I messaghji d'Edmond Simeoni

Sperenza ghjuventù !

Nous venons de fêter les 40 ans de l’Université de Corse. Edmond Simeoni aurait sûrement aimé ce moment et se serait probablement exprimé avec fierté et enthousiasme. Peut-être, comme le 14 février 2018 sur son blog, aurait-il adressé un nouveau message à la jeunesse. Extraits

 

« Elle est la semence et l’espérance de notre Peuple. Nous avons un immense devoir d’éducation et de formation, de prévoyance, de soutien, de préparation à leur insertion dans la vie active. Avoir contribué à arracher à l’Etat et au clan, la réouverture de l’Université de Corse, est un des fleurons de notre combat pour l’émancipation.

Ils sont des dizaines de milliers – de 14 à 25 ans – ici et dans la diaspora, à vivre les joies et les difficultés de leur âge qui restent, en dépit de toute autre considération, la période des projets, des rêves, des inquiétudes – concernant notamment leur futur emploi – des rencontres, du sas de l’apprentissage de la vie en commun mais surtout des espérances.
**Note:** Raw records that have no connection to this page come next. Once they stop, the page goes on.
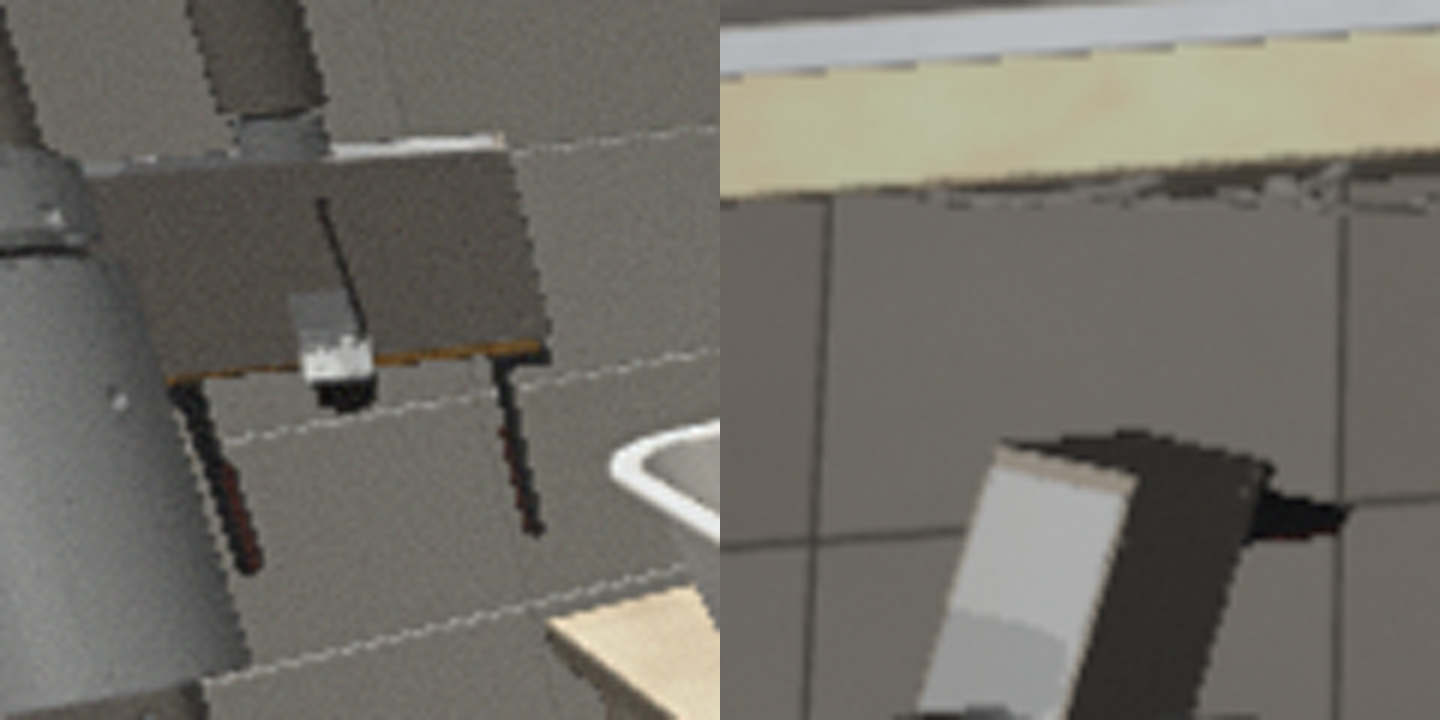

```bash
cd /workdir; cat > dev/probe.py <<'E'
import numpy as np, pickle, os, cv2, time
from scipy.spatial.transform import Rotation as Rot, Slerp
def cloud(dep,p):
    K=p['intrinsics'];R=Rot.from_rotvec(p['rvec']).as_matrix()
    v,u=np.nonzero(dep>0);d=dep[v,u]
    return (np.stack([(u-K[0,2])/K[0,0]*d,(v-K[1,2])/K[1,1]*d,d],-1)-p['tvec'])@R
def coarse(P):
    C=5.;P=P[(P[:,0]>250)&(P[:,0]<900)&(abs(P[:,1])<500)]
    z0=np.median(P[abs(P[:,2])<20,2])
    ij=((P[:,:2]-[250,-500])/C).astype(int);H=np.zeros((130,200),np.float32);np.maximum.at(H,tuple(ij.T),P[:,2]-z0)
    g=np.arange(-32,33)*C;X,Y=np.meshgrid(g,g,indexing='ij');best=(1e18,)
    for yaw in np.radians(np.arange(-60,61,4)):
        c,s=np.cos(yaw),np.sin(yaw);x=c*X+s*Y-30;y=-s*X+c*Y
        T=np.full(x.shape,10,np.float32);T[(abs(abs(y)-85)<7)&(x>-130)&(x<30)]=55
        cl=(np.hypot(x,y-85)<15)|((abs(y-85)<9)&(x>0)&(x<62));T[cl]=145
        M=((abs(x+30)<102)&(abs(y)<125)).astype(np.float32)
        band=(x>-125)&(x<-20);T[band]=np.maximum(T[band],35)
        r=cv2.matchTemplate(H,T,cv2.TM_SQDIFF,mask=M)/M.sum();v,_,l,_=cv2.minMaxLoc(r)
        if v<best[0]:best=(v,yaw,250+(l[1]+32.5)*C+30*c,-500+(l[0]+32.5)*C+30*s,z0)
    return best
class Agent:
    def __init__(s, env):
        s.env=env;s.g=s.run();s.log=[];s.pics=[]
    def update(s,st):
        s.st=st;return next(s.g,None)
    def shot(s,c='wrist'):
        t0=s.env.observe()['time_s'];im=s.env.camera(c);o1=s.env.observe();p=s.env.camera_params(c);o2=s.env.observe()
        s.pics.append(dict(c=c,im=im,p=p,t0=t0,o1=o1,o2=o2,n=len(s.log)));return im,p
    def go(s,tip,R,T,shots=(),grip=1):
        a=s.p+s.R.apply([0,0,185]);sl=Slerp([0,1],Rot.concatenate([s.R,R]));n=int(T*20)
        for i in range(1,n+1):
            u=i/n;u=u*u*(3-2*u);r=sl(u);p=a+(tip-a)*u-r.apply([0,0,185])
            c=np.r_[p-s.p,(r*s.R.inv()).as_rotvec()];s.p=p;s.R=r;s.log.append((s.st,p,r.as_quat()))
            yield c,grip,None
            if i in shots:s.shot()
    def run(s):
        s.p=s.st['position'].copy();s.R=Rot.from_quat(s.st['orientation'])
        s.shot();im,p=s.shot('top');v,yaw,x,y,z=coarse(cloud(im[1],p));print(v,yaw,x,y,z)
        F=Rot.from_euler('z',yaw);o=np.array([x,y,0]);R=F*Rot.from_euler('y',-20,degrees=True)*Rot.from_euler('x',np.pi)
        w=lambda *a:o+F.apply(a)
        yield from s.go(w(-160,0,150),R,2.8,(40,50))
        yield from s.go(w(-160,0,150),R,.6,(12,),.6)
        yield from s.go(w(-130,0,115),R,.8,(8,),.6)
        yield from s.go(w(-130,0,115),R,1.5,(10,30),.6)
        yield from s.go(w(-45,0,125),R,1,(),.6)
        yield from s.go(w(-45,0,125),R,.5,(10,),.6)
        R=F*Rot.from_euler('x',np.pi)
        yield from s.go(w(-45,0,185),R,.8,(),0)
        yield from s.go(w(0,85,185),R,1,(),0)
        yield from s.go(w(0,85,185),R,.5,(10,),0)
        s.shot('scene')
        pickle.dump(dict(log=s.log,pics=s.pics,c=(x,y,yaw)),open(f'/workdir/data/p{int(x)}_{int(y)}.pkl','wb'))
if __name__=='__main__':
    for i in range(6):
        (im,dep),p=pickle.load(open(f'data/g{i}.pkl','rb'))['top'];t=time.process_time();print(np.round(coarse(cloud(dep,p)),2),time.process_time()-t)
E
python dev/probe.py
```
La société, avec ses progrès technologiques, l’élévation générale du niveau de vie, ses plaies – la violence, la faim dans le monde, la précarité ici même – est à la fois exaltante car les changements sont majeurs dans tous les domaines mais les interrogations nous taraudent tous, jeunes y compris : où va le monde, sur le plan politique, économique et social – quel développement ? –, dans les domaines de la justice, des valeurs, de la paix ébranlée – par le terrorisme, de graves conflits et des antagonismes féroces –, du dérèglement climatique, des solidarités, de la santé ?

L’insouciance est l’apanage heureux de la jeunesse qui est elle-même un passage, un état transitoire, trop fugace, initiatique ; mais qui n’est pas épargnée par le tumulte et les turbulences de la vie publique, surtout en Corse ; ils y sont nés dans les violences, multiples et graves, la contestation, les transes sociales et politiques, les convulsions et peu de familles ont été exemptes de souffrances, d’interrogations, d’anxiété pour les leurs, très engagés et sévèrement réprimés.

Ils ont vécu dans un effondrement moral qui, il est vrai, existe aussi ailleurs, dans la perte des repères, les doutes sur les certitudes les mieux établies, dans les questionnements compulsifs sur la démocratie, l’éthique, avec des réponses peu convaincantes d’une société à bout de souffle mais qui espère un changement profond. Mais qui s’interroge quand même encore sur la capacité collective de notre peuple à le conceptualiser, à l’organiser tous ensemble et mieux à le réaliser.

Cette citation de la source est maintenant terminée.